For Whitestone Park was never just a playground—no, I was hearing, it was currently screaming with little kids dashing around with kites. Little orange and white-spotted terriers, other Yorkie dogs and huge German Shepherds barked obnoxiously while leaping up to get butterflies and Frisbees flittering and zooming over their heads. Parents yelled for their children to be safe on the woodchip floor surrounding the island of metal evergreen and bright red rings, swings, three sets of monkey bars, five speakers and two rock-climbing towers. Amazingly, I kept myself walking in a straight line amidst the craziness, instantly ducking as a Frisbee whizzed past me. I then dodged two T-shirts whipping even further past me as I looked back lightning-fast to see a boy and a girl go retrieve the toy.        

               Wild day! I looked down at a wrist-watch I wore on my arm whenever I went to the park after work. It’s only seven o’clock! What’s it like at one or even twelve-thirty?!  

               A few more marches and I was going to own that bench. And I did, parking myself right on top of the sandy-colored three-planked piece of seat awaiting me ever since this morning.

               I hope the craziness dies down! Okay… I put myself in office work mode and flipped that flower-studded journal open. Taking the pen out of the front cover’s little pen holder, I crossed my ankles the way I did back in Ms. T’s office and went to work.  

               The first thing I’m going to write about is how I’m going to manage two animals—a cat and a German Shepherd—while working for Ms. T and going to this funhouse of a park every day. Or maybe I’ll cut back to the weekends. Like next Friday, I’ll join this kid-happy area and only stay for an hour or so. I usually stayed for a couple of hours I got so immersed in writing my thoughts down. When I looked up, the sun would be close to setting!

               I tapped the pen to my right cheek, looking right at the blank lines on my journal’s front page. Hm. Let’s think about this for a minute…

 

               “You’re getting some animals, Callie?”

               Sandra gushed at my announcement the following Monday. We were back in the breakroom, she leaning ecstatically over the turquoise table and me sitting back in my chair, smiling a tiny bit and looking at her full in the face. “Oh my goodness! That’s great!”

               She scrambled over into a chair, shoved herself towards the table and put her elbows on it and her cheeks in her palms. “Really? Tell me!”

               I did.   

               “Wow! I’ll tell Mackenzie!” She twisted around and tapped annoyingly on the other woman’s shoulder, clearly interrupting her.

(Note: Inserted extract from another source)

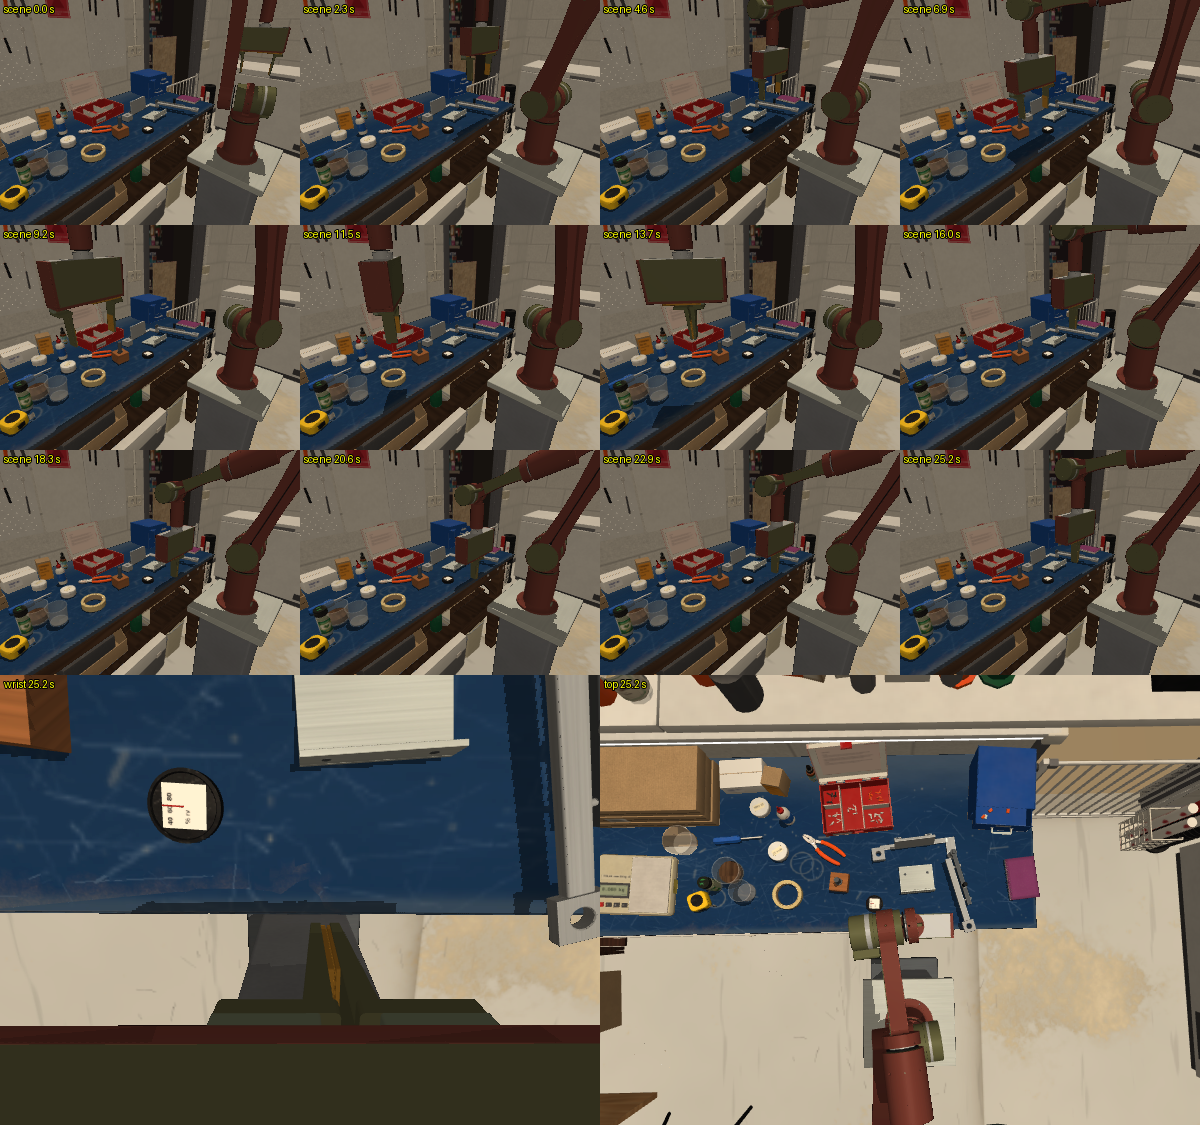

A curly-haired, chestnut-colored woman with freckles dotting her face jerked towards her, face irritated, but Sharon made Mackenzie wash this expression away with a couple of words and a pointer finger sticking itself right at me. The other employee then covered her mouth with excitement and went over beside me, sitting down to, I just knew, interview me. I was itching to leave now. But I looked back at Mackenzie, hearing Sharon return to her seat but with just as much enthusiasm, if not more.         

               “Wow!” Mackenzie mimicked Sharon as she always did. “Tell me more.”

               I did. Both women squealed. I pushed a smile on my lips and that was it. Several other employees, I saw out of my peripheral vision, looked over and started muttering about what was happening. I mouthed that I was considering getting a cat and a German Shepherd. They just shrugged and turned away, returning to their own conversations and then own cubicles.

               I copied them. As I returned to my own little work world and busied myself with downloading and printing pictures of some of the documents I just gave Ms. T so those papers could illustrate its concepts not just in description but in actual photograph, I strived to ignore the tempting invitation to relax in my chair and fantasize about getting those animals and raising them to be my own.